I can save £10 a month for 18 years for DC into a child's savings account. If the interest rate is 4%, how much will there be at the end?
I ask because I am trying to decide whether to use a low risk CTF or children's saving account.
I am very risk averse. Rightly or wrongly I have a deep suspicion of any financial products aimed at the not very wealthy or not very financially savvy - i.e. me - (Endowment mortgages. Stakeholder pensions. Advice to buy AVCs to public sector workers. All crap, yes?) So I am reluctant to save into a CTF if saving the same amount into a savings account will end up with a similar amount to the amount the CTF provider predicts it will pay out at the end.
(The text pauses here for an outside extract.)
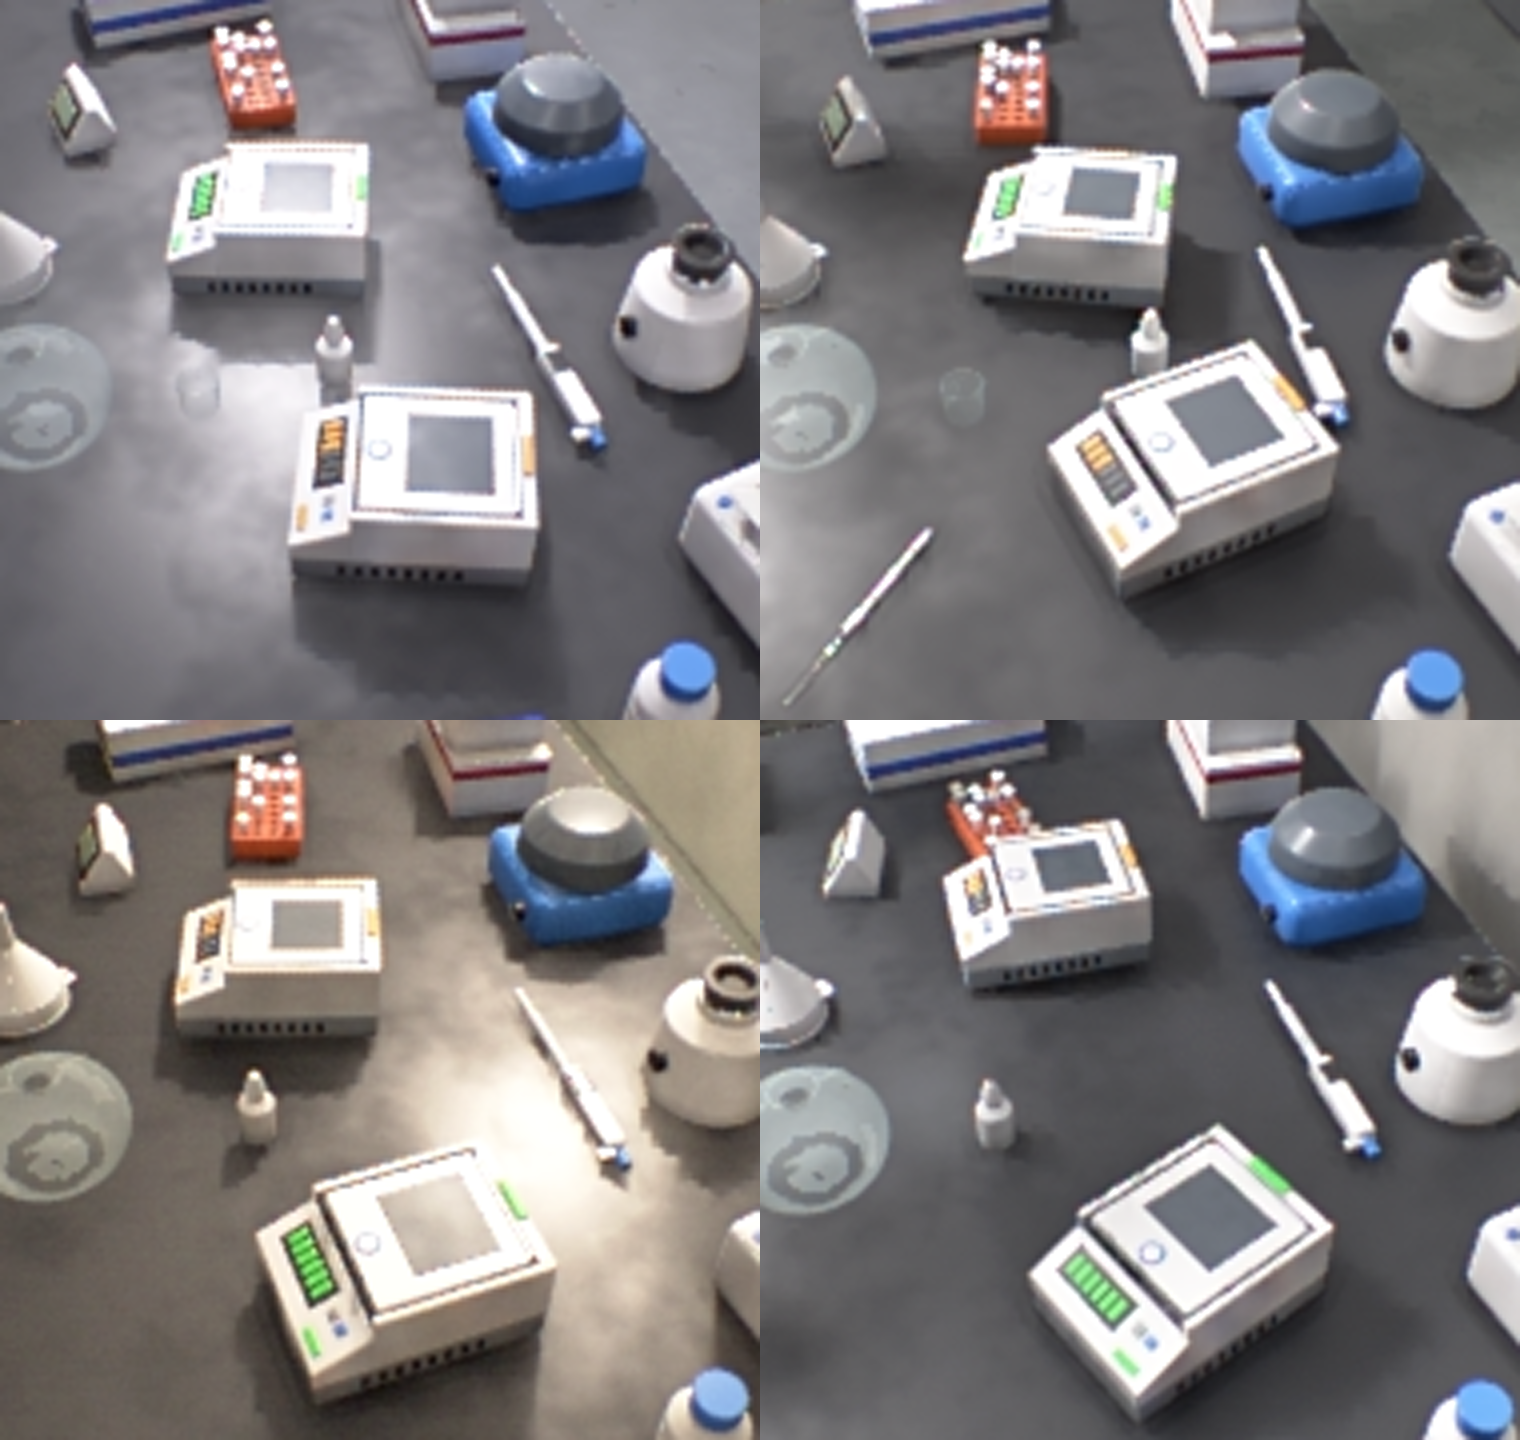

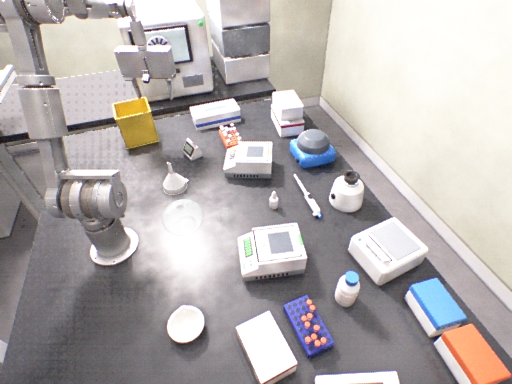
I'm no good at maths, but if I had £10 a month to save, I'd be putting it together and buying a premium bond every year. You may not gain interest, but they are safe and you may even win more money on them.
CTF's are higher risk than straight savings accounts. However, in financial terms, higher risk can mean higher rewards. Over the long term - and CTFs typically don't mature until the child hits 18 - a well-invested fund is likely to perform well. I've been putting an amount into a CTF for my DS since 2000 (before the voucher scheme) and the average return in the last 11 years has been around 6% - and that's after two serious stock-market crashes in the last 3 years.
Thank you. That does sound good, but how do you assess if your CTF is well invested or not? I get the principal that stock market investment goes up and down but over time is more likely to go up, so if you keep an eye on your investments and cash them in when things are on the up, then you make money. But with the CTF am I right in thinking you have to 'take' it when your child turns 18 - so if that happens to be a bad time then you will lose money?
I assess my CTF performance same as I do all other investments, which is by keeping a record of the transactions on personal finance software and keeping it updated when I get valuations - that's how I know it's 6% over 11 years. When my particular CTF matures in 2018 the company holding it will write to my DS and give him options on what to do next. There's no requirement to cash in straight away - which, you're right, would be silly if the market has dipped.
Junior ISAs are coming in from November. Worth checking those out, in particular understanding any fees applicable, before deciding where to put the savings.
Cogito, feel free to ignore if my next question is too personal, you have been v. helpful already, but was your CTF through the government scheme where they give you a voucher, or something you set up outside of that?
I only ask because I have the government voucher, the provider is Family Investments, I have just phoned them up and they said the Government set a rule that if you are using their voucher and their CTF scheme you DO have to cash it in on the child's 18th birthday, whatever the state of the market.
there are two sorts of CTF - one is like a savings account, the other is an investment account (so money is in the stockmarket). They do have to be cashed in when the child is 18, but it might be possible to move the money into the savings type before the end date if the market has done very well, that way you lock in your profits IYSWIM
from what I've read Junior ISAs will not be an option for children who can have a CTF, only those who were too old or too young for that scheme can have an JISA
I set my DS's investment up in 2000 which was before the voucher scheme and it's with Family Investments. Their site says they will contact the young person shortly before the fund matures offering them options what to do with the money. I've got other investments with them and have usually had good experiences.